La magistratura non poteva utilizzarle senza autorizzazione anche se riferite a un terzo
Roma, 28 dic. (askanews) – La Corte costituzionale ha accolto il conflitto di attribuzione tra poteri dello Stato sollevato dal Senato contro la Procura della Repubblica presso il Tribunale di Torino, il Giudice per le indagini preliminari e il Giudice dell’udienza preliminare del medesimo Tribunale, in relazione all’attività di intercettazione che ha coinvolto, nell’ambito di plurime indagini, Stefano Esposito, Senatore nella XVII legislatura. Con la sentenza n. 227 del 2023, depositata oggi (red. Stefano Petitti), è stato dichiarato che non spettava alle autorità giudiziarie che hanno sottoposto ad indagine e, successivamente, rinviato a giudizio Stefano Esposito, disporre, effettuare e utilizzare intercettazioni rivolte nei confronti di un terzo imputato, ma in realtà univocamente preordinate ad accedere alla sfera di comunicazione del parlamentare, senza aver mai richiesto alcuna autorizzazione al Senato della Repubblica.

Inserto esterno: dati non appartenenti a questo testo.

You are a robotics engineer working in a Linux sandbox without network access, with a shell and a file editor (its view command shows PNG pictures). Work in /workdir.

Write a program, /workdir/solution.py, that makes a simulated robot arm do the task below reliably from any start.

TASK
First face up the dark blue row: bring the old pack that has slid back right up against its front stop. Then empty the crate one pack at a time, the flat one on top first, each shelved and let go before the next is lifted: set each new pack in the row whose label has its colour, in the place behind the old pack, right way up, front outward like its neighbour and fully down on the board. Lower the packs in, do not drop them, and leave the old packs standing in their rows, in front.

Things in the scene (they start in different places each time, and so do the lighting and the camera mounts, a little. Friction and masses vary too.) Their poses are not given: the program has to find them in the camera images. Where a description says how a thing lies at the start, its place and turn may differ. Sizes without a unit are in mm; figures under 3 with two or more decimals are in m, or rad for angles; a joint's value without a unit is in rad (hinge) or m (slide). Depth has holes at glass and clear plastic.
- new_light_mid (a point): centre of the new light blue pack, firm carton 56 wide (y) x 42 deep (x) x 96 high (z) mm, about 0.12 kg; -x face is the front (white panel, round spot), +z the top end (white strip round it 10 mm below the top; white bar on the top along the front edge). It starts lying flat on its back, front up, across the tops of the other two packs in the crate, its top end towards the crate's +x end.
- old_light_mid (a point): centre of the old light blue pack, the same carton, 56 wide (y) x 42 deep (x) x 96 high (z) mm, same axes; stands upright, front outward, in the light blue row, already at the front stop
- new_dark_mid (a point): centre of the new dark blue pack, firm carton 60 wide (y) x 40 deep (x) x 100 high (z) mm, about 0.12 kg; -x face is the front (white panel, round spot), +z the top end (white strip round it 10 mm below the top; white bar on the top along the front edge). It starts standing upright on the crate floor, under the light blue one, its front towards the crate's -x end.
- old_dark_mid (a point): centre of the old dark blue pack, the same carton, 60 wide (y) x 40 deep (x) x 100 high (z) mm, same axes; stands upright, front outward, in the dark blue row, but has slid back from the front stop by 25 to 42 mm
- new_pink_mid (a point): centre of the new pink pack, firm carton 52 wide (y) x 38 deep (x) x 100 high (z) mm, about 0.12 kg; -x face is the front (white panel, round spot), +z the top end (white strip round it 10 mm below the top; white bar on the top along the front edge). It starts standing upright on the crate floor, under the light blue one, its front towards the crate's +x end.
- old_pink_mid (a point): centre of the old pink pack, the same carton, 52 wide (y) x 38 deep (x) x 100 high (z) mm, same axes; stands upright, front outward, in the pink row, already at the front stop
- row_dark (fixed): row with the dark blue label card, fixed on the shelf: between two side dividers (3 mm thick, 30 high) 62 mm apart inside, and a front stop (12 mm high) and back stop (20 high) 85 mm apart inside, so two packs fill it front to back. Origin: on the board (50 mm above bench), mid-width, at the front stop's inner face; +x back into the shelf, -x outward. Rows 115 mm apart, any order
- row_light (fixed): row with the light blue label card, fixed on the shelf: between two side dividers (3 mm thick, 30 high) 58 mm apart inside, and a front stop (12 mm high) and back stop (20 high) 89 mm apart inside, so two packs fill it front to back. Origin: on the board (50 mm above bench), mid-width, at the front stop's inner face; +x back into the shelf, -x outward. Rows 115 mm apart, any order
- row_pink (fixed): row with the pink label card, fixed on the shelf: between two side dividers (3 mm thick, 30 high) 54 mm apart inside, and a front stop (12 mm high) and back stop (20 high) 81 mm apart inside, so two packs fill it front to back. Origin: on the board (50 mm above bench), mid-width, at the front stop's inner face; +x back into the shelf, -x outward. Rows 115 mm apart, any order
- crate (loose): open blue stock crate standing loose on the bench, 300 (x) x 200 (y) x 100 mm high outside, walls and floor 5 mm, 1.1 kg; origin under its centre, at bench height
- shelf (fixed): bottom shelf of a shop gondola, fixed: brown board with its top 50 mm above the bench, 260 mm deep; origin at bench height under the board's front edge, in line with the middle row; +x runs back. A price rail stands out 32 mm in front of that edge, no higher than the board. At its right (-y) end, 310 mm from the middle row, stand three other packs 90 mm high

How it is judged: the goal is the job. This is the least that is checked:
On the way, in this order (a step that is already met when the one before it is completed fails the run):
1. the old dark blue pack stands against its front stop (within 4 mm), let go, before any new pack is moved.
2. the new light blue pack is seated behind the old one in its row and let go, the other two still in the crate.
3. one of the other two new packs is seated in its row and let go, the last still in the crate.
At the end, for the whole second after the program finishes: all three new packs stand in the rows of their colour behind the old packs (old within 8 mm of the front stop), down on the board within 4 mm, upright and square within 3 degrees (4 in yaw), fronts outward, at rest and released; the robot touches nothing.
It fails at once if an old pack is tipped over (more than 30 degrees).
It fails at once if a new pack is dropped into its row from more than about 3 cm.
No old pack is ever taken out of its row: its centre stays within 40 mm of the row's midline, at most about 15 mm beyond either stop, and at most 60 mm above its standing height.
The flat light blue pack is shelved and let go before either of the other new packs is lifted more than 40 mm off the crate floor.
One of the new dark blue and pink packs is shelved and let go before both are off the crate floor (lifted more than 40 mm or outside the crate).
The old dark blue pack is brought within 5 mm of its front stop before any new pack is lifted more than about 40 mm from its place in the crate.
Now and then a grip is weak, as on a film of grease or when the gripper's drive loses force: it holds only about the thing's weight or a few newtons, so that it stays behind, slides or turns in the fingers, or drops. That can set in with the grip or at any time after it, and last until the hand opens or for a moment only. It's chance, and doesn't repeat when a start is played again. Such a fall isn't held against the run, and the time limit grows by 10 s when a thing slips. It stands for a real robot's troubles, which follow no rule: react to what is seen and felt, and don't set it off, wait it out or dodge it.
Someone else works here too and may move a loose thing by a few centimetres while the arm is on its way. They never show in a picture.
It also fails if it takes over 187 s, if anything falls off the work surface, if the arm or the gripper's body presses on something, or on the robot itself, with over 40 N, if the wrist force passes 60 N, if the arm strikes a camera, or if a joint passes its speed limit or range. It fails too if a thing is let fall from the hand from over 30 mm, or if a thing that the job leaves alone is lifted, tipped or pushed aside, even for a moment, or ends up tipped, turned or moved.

Secondo la sentenza, il carattere “mirato” dell’attività di indagine deve essere ricavato dalla ‘decisiva circostanza» per cui, nei confronti del parlamentare, emergono ½specifici indizi di reità che si traducono nella richiesta di approfondimenti investigativi’.
In particolare, la Corte costituzionale ha precisato che indici quali l’abitualità dei rapporti tra il parlamentare e il terzo intercettato, il numero delle conversazioni e la loro prevedibilità, nonché la loro proiezione nel tempo, possono non essere da soli sufficienti a qualificare il parlamentare come bersaglio effettivo delle indagini. Ad assumere un peso determinante in tal senso è, piuttosto, l’effettivo e sostanziale coinvolgimento del parlamentare tra gli obiettivi delle indagini. Laddove, infatti, tale coinvolgimento del parlamentare ‘si traduca – indipendentemente dall’acquisizione dello status di indagato – in indirizzi investigativi chiaramente e univocamente rivolti ad approfondire la sua eventuale responsabilità penale’, esso contrassegna la correlata attività di intercettazione come rivolta ad accedere alla sua sfera di comunicazioni e, pertanto, bisognosa dell’autorizzazione preventiva ex art. 4 della legge n. 140 del 2003.
Nel caso che ha dato origine al conflitto, la Corte ha ritenuto che tale effettivo e sostanziale coinvolgimento dell’allora senatore Esposito emerga chiaramente a partire dal 3 agosto 2015, data nella quale il contenuto delle conversazioni intercettate viene per la prima volta fatto oggetto di ‘spunti investigativi meritevoli di approfondimento’. All’avvenuto mutamento degli obiettivi dell’attività di indagine, convalidato anche da provvedimenti adottati a seguire e dalla successiva iscrizione del parlamentare nel registro degli indagati, si riconnette quindi l’illegittimità dell’acquisizione e dell’utilizzo delle intercettazioni successive al 3 agosto 2015 in quanto avvenuti senza che sia mai stata richiesta, dall’autorità giudiziaria procedente, l’autorizzazione preventiva prescritta dall’art. 4 della legge n. 140 del 2003.
Le intercettazioni disposte ed effettuate prima del 3 agosto 2015 sono invece da qualificarsi come “occasionali”, con la conseguenza che non potevano essere utilizzate nei confronti di Stefano Esposito senza l’autorizzazione successiva richiesta dall’art. 6, comma 2, della medesima legge.